Почему-то она называла меня товарищем по металлу. Я садился в плетёное кресло-качалку. Лёля забиралась на колени, приказывала её «катать». Подсаживались красавица Шура и смуглянка Таня. Лёля сообщала очередные новости. Их было много.
— Можете себе представить, — она испуганно расширяла глаза, — котёнок Травка подрался со щенком Роликом. Ролик, можете себе представить, позорно, совсем позорно убежал от котёнка, забился в угол под балкон, и оттуда его долго не могли достать, до того перепугался этот несчастный трусишка. Потом приходил Тима, играли в крокет. Тима проигрался, хотел драться. А я ему нос наставила, вот такой. Могу и вам наставить… вот… А ещё я вчера нашла гриб, мама говорит: настоященский белый гриб, его сегодня все ели с супом… и к нам приезжал дядя Саша, и у него в кармане я нашла шоколадку, а он не заметил, как я у него её стянула… А вы не видали, какого страшного Таня нарисовала… этого… Ме-фи-сто-фе-ля. Прямо бука. А я спрашивала её, не водятся ли они в болотах? А Таня надо мной смеялась, и я даже разнюнилась, но теперь знаю, можете себе представить, Ме-фи-сто-фе-ли в болотах не водятся, а поют в театрах, и мама обещала его показать.

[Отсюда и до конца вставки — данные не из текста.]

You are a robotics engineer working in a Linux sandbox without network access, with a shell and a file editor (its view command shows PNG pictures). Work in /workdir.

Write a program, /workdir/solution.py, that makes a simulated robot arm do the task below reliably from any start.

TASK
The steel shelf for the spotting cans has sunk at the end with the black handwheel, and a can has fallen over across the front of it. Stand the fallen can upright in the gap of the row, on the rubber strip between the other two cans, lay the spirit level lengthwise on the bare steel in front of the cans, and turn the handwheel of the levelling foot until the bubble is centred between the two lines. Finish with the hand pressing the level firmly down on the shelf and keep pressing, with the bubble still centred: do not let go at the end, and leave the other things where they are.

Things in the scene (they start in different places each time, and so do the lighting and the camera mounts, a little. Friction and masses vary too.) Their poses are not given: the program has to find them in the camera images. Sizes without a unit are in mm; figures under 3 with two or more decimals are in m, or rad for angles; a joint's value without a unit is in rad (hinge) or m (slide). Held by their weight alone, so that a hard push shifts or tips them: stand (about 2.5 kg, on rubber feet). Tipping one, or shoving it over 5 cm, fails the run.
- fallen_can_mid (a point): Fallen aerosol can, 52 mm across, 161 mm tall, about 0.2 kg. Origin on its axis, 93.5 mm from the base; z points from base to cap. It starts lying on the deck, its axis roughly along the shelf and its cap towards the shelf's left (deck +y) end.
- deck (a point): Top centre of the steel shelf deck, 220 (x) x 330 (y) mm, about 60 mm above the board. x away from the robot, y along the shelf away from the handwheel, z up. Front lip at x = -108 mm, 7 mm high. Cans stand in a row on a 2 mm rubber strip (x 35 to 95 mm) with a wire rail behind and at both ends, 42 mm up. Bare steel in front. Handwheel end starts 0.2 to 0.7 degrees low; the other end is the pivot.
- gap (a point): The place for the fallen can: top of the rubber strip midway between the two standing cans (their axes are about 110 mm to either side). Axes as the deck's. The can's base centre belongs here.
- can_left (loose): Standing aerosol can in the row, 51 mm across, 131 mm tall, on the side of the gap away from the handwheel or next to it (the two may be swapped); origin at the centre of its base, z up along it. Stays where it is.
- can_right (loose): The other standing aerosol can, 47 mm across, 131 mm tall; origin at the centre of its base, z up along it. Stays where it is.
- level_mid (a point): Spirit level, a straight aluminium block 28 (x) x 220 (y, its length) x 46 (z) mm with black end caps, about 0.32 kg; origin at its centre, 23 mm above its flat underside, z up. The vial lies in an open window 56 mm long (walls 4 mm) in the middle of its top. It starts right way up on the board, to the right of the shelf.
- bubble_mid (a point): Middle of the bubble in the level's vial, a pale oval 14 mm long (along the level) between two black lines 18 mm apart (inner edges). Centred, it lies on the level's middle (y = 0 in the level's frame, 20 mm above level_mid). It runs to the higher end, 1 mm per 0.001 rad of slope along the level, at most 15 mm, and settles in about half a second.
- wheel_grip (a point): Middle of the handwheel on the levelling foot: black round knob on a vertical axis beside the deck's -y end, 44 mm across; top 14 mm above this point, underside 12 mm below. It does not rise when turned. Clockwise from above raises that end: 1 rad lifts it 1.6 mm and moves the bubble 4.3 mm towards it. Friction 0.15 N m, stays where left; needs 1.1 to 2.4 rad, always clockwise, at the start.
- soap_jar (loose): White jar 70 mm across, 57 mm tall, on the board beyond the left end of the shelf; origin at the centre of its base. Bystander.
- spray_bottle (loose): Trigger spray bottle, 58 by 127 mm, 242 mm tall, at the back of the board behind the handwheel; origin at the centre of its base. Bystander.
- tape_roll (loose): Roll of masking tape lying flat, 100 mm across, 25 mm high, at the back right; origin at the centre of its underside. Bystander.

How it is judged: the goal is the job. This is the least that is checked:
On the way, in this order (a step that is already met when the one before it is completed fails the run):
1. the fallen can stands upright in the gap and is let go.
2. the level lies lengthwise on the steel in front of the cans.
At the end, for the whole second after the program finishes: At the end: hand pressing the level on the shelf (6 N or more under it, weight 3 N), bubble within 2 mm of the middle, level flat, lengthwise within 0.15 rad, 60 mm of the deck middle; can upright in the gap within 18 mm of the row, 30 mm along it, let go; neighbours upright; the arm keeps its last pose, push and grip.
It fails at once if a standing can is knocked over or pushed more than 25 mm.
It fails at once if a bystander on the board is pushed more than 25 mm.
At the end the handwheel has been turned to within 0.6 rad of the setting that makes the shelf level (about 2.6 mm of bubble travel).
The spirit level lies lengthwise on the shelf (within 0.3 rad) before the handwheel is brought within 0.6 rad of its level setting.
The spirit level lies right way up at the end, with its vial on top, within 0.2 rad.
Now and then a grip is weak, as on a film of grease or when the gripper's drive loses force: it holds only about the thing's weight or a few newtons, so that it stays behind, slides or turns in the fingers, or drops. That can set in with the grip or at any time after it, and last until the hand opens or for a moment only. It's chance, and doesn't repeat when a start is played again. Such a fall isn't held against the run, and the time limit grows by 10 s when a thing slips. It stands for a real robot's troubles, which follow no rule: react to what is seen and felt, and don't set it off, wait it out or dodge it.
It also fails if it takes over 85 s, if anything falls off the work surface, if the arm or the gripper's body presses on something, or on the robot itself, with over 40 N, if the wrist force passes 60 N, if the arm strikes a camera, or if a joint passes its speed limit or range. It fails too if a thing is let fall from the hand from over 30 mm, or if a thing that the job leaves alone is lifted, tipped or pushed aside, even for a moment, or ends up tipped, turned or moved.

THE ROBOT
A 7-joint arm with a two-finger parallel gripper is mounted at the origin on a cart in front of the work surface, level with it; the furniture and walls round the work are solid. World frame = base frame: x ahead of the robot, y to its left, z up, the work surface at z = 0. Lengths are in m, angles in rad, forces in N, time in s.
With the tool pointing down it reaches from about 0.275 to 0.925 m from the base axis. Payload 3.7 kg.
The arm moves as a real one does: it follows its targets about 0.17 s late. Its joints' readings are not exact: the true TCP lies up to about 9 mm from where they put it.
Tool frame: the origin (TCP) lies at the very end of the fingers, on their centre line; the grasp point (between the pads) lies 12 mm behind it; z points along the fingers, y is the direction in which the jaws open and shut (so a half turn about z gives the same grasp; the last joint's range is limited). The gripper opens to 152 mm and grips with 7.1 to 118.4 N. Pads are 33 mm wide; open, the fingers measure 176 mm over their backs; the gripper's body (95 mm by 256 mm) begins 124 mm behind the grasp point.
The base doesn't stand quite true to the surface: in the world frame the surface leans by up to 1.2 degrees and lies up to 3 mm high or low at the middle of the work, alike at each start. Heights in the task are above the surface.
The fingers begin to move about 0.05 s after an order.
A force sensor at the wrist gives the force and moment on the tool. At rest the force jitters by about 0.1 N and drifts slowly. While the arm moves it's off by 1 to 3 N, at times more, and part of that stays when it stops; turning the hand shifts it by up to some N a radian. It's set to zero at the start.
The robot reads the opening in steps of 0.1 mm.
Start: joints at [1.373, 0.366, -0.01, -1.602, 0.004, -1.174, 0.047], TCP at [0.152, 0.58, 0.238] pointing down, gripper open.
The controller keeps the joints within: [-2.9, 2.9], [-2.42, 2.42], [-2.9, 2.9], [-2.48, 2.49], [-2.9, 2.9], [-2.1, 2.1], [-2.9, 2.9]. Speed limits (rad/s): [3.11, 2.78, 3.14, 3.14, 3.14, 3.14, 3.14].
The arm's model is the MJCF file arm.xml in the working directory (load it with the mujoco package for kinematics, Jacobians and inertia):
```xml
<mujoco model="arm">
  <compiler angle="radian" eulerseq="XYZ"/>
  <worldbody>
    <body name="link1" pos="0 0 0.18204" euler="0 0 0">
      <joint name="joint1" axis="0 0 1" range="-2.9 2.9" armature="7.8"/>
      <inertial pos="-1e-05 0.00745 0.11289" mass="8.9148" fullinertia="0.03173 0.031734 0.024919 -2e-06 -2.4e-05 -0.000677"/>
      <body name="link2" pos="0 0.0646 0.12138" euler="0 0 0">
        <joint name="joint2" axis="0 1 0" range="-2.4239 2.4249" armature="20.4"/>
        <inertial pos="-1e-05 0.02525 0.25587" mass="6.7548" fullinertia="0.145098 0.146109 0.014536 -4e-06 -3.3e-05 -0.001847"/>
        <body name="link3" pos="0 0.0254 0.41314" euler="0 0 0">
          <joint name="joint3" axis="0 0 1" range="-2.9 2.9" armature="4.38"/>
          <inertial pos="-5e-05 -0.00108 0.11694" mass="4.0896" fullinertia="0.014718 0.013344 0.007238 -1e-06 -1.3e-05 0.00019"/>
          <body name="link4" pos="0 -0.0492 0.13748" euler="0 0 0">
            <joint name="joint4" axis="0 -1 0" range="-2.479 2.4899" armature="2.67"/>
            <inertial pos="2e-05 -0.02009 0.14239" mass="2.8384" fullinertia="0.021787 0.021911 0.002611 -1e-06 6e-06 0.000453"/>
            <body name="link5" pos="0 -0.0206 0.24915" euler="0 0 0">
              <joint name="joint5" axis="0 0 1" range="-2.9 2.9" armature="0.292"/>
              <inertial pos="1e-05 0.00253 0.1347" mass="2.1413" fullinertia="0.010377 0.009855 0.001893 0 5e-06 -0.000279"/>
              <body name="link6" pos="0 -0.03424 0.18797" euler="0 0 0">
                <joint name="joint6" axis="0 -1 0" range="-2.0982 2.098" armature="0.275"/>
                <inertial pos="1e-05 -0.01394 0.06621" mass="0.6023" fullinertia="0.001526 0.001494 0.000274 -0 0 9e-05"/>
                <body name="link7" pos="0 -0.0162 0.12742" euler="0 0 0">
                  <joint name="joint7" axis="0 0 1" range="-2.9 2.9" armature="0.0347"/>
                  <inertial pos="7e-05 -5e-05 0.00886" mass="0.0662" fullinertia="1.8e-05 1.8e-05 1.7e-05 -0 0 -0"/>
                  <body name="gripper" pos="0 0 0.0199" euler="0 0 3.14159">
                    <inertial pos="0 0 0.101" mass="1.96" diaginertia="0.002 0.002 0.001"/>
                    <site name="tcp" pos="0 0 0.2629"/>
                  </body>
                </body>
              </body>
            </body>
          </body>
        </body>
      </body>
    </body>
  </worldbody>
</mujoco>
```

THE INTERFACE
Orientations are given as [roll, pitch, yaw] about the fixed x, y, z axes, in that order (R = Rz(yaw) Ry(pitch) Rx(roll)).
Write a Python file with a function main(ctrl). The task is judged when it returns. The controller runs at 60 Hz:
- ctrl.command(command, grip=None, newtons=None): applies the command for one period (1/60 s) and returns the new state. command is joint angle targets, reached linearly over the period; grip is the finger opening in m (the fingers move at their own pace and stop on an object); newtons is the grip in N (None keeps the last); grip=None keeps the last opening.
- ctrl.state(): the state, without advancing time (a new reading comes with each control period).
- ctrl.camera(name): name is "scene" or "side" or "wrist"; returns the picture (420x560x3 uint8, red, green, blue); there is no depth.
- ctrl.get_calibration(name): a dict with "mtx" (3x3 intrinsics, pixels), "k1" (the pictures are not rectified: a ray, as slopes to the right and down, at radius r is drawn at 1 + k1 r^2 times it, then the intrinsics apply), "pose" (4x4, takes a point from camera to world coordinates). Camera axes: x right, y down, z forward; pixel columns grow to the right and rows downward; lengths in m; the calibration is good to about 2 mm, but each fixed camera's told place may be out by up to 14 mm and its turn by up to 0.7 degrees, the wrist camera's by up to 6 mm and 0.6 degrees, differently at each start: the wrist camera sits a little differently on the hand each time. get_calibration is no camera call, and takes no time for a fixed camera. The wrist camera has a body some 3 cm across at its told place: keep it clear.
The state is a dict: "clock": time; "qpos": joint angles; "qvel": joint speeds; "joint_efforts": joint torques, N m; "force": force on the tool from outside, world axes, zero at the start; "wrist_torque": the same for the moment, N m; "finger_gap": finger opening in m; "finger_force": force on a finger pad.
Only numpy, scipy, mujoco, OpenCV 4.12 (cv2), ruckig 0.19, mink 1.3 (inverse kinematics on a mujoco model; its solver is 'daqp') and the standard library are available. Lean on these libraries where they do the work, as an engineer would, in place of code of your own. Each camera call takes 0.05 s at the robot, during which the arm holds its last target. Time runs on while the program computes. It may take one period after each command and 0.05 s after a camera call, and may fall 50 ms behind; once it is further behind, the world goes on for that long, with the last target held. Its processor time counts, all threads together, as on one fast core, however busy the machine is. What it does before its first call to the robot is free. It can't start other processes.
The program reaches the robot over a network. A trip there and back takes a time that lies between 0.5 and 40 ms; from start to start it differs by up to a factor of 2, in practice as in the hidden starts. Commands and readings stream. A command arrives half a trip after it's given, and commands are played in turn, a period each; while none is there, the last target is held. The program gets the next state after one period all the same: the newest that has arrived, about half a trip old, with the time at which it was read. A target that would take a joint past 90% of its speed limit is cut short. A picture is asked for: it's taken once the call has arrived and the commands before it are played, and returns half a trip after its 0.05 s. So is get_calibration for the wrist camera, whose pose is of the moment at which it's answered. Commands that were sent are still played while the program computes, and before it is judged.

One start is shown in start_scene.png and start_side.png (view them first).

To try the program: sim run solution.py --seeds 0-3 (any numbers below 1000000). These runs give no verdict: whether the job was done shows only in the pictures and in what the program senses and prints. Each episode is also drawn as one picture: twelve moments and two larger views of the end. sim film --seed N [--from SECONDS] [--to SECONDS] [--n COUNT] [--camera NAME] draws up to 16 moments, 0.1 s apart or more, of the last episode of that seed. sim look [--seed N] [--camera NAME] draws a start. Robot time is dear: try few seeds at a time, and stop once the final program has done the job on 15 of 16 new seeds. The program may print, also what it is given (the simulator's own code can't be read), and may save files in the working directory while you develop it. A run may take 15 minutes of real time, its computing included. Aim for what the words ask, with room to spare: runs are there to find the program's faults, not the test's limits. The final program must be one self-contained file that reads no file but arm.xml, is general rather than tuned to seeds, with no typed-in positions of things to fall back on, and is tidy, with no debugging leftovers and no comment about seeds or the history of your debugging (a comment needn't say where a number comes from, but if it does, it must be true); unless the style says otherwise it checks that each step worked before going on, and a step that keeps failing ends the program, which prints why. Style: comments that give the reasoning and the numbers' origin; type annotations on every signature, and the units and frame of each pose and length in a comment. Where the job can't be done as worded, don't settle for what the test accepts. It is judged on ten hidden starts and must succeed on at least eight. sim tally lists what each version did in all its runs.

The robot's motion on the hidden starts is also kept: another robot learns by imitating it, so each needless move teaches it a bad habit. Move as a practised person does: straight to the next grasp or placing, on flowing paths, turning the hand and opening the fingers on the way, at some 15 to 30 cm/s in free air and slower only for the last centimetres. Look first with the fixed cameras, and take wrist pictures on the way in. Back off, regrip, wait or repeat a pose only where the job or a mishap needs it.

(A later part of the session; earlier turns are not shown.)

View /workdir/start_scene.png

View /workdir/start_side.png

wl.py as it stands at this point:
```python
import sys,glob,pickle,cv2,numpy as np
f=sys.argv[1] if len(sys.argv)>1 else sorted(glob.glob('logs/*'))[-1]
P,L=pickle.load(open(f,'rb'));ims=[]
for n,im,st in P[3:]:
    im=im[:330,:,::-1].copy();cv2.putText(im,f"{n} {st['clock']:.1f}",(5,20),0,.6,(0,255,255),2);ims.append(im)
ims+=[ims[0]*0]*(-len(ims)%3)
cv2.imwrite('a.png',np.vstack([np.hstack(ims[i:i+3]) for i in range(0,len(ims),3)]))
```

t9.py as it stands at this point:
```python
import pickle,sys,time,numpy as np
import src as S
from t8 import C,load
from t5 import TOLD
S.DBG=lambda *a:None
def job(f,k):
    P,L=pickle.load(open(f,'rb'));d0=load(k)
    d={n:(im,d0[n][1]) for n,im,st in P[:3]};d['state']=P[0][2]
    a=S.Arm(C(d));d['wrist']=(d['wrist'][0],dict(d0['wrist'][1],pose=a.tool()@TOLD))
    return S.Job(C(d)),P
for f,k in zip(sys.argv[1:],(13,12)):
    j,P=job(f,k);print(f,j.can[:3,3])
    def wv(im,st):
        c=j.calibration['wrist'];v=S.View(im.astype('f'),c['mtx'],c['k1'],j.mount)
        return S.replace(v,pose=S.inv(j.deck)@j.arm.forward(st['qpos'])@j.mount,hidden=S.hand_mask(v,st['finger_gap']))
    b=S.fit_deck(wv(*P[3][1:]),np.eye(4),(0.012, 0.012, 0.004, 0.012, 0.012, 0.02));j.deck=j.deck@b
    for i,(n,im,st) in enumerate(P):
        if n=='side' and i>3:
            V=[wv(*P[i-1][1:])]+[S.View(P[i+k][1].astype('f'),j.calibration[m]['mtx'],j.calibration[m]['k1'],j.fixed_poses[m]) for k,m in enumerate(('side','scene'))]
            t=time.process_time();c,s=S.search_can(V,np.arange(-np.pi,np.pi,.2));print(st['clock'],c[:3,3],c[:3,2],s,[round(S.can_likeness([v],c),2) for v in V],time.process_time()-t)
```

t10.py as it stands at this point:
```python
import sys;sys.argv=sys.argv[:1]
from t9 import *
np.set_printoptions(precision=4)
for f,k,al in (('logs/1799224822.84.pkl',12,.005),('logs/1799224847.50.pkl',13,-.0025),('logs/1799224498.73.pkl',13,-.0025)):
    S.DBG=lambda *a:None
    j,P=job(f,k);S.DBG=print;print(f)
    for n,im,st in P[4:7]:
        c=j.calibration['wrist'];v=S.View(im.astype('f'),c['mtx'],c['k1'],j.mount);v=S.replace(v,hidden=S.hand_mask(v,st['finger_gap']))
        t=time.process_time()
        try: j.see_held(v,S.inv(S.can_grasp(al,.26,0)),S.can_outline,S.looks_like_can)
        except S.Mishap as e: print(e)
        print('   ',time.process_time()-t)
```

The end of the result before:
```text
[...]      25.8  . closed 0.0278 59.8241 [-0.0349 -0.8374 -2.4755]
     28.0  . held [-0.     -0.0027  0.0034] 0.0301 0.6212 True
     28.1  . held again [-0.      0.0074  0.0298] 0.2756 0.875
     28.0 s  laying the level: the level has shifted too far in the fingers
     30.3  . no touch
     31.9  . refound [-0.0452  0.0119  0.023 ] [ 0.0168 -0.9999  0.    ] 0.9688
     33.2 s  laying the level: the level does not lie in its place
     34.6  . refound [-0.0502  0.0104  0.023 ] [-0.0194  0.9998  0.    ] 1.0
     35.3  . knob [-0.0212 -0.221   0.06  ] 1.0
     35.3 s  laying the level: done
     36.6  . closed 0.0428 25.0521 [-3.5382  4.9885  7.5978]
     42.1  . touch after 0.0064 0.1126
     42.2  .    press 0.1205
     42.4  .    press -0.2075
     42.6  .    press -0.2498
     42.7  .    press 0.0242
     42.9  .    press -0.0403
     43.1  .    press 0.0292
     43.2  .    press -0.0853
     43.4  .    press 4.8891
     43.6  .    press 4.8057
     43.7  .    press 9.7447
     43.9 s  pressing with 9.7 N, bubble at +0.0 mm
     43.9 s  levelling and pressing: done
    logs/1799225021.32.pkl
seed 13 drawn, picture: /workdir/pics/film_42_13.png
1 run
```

Словом, новостей был целый короб, я не мог в том сомневаться, глядя на оживлённое до трепета Лёлино личико, на играющие Шурины ямочки, на припухлые Танины губы. Бессмертный неомрачённый детский смех убеждал окончательно в значительности всего, о чём мне рассказывали. В свою очередь, я старался удивить Лёлю. Она узнавала, будто вчера я в Ахлибининой роще поймал толстого-претолстого, длинного-предлинного ужа, свернул его в тугое кольцо, положил в карман, пришёл к своим двоюродным сестрёнкам, неожиданно для них выпустил ужа из кармана на пол. Уж зашелестел на всю комнату. Сестрёнка Оля испугалась, вскочила на стул и визжала, как поросёнок. Потом недавно я чуть не купил у шарманщика попугая.